Он строго посмотрел на нее, но ничего не ответил.
– Нет. Ты никогда ее не оставишь. Значит, наша любовь обречена.
Он резко повернулся и пошел к двери, но походка его не была уверенной, как обычно. Она заметила, что его плечи поникли и весь он как-то состарился. И, несмотря на решение не прощать, пробормотала:
– Ты куда?
– А куда мне? – спросил он печально.
С минуту они стояли и смотрели друг на друга, а затем обнялись в жестоком, напряженном порыве– близость разлуки сделала его еще более отчаянным. Впервые в жизни они любили друг друга при ярком солнечном свете. Камилла взглянула в окно на голубое небо Парижа и почувствовала себя частью этого огромного города.
Он гладил ее, и она шептала:
– Как твои руки, не болят?
– Не болят, – отвечал он.
– Из-за Медона? – Она не могла удержаться от вопроса и тут же пожалела.
Он нахмурился, но голос его был нежным.
– В Медоне спокойно, но пришлось взять в долг. У двух банкиров, под залог будущих работ. Сорок тысяч франков. Больше, чем я получу за «Бальзака». Это риск, не уверен, что мне удастся сохранить Медон.
Камилла не знала, радоваться или печалиться. Но, ощущая силу рук Огюста, понимала, что бог создал его великим человеком, и надо быть благодарным за эти мгновения счастья, не требуя большего.
И когда он сказал: «Медон может оказаться новым провалом», – она ответила: «Какое это имеет значение? Ты должен закончить „Бальзака“, – исполненная гордости, что ее объятия всегда будут для него раем.
4
Огюст хотел повидаться с сыном. Ему нужно было о многом с ним поговорить. Маленький Огюст целую неделю не появлялся на Университетской. А когда наконец появился и Огюст начал разговор, глаза у сына беспокойно забегали. Отец был возмущен его долгим отсутствием, а еще больше тем, что тот наделал долгов. Маленький Огюст приносил одни огорчения. Сколько ему ни плати – а он платил ему больше, чем кому-либо в мастерской, – тому все не хватает. Эти счета в оплату за кутежи, подписанные «Огюст Роден», которые он держал теперь в руках, были для него полной неожиданностью. И все-таки, если бы сын согласился жить в Медоне, все можно было бы простить.
Огюст сдержанно сказал:
– Мы с матерью переехали в Медон и хотим, чтобы ты жил там с нами.
У маленького Огюста не было ни малейшего желания жить в Медоне. Слишком далеко от Парижа, десять, а то и двадцать миль, добираться трудно, женщин там не сыщешь, и делать нечего. Но он понимал, что это не причина, и сказал:
– Я бы очень хотел, мэтр, но это невозможно – жить там и приезжать сюда вовремя.
– А ты когда-нибудь приходишь вовремя?
– Стараюсь. Последние дни я себя неважно чувствовал.
«Вероятнее всего, просто был пьян», – с презрением подумал Огюст. Потом вспомнил, что сын – опора для Розы, может утешить ее, когда ей особенно одиноко, и сказал:
– Ты сэкономишь деньги. Не надо будет тратиться на комнату и еду. – Он чувствовал себя в высшей степени великодушным; разве Папа мог когда-нибудь предоставить ему такое?

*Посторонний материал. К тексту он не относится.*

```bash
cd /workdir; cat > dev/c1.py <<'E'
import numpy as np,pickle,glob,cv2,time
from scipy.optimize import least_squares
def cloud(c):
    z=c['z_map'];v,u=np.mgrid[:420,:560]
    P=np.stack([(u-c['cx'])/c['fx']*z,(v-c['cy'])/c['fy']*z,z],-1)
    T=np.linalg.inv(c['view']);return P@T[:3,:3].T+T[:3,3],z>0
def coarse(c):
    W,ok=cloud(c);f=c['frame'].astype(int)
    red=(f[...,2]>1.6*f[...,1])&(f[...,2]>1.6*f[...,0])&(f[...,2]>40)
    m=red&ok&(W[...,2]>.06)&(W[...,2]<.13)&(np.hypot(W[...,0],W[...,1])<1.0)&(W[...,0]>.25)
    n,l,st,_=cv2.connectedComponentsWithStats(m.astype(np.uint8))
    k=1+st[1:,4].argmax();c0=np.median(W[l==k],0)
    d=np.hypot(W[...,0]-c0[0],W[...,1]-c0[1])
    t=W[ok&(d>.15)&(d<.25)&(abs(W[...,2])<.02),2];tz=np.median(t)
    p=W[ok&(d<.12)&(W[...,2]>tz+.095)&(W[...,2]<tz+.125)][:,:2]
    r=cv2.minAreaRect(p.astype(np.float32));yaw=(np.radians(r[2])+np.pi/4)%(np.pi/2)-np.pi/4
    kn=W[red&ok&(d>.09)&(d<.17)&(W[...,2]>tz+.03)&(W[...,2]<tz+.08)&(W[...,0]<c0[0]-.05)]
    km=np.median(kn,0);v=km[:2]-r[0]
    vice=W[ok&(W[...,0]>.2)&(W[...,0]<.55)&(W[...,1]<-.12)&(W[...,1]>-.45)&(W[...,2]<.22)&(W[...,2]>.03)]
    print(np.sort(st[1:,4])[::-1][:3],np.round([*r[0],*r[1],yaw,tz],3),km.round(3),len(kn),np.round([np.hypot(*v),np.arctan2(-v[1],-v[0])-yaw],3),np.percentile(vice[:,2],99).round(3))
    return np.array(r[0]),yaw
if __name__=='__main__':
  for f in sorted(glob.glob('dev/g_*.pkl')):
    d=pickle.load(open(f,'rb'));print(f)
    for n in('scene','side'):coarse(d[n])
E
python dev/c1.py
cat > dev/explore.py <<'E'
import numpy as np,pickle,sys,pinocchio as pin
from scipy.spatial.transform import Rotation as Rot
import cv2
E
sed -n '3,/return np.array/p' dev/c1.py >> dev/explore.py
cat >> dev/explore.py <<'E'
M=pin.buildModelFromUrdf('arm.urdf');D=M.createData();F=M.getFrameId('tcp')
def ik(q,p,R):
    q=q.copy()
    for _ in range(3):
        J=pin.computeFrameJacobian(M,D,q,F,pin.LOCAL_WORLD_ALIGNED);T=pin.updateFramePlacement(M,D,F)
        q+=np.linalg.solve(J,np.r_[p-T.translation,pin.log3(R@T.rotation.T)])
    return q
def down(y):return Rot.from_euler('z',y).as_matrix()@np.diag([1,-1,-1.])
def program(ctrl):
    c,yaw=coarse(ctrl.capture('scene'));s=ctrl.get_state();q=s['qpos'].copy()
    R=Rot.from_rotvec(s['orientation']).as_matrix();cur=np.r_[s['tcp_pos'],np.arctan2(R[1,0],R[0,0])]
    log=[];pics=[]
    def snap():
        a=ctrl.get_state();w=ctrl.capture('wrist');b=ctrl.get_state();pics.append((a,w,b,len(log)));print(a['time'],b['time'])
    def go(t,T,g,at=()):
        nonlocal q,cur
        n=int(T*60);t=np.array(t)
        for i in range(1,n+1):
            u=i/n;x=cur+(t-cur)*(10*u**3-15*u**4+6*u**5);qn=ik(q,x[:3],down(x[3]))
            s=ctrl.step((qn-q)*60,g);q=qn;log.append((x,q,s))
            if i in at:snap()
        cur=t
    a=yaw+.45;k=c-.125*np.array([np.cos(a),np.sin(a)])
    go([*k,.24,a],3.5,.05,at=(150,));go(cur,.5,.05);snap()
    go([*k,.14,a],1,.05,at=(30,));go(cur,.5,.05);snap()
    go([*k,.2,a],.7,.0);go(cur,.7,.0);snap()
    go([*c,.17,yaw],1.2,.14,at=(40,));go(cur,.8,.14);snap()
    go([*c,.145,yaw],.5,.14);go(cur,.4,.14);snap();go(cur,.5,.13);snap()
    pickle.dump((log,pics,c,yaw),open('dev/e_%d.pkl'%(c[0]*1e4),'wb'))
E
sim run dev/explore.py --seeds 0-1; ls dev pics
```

– Мы с матерью живем в самой вилле, а еще есть очень уютный белый домик – чистый, теплый, он будет целиком в твоем распоряжении.
– Спасибо, мэтр, но…
– В чем дело?
– Как насчет моей фамилии?
Огюст колебался. Усынови он его, он тем самым признает Розу законной женой, даже если и не женится на ней, и навсегда потеряет Камиллу. Если уступит сыну, это может плохо кончиться.
– Ты обещал.
– Я сказал, что посмотрю, как ты будешь себя вести. Что скажешь по поводу денег на попойки? Зачем ты подписывал счета моим именем?
Маленький Огюст пожал плечами; это было проще простого. Имя Огюста Родена теперь известно каждому в Париже, поэтому он подписывал счета, заявляя, что он сын Огюста Родена. Надежная рекомендация. Все владельцы лавок и бистро знали, что Огюст Роден его отец. Знаменитый скульптор оплатит долги.
– Я не жду от тебя благодарности за все, что для тебя сделал, – сказал Огюст. – Но в твоем возрасте я носил бумажные воротнички и манжеты, чтобы сберечь деньги. А когда их больше нельзя было носить, рисовал на них, чтобы сэкономить несколько су.
– Ты хочешь, чтобы и я их носил?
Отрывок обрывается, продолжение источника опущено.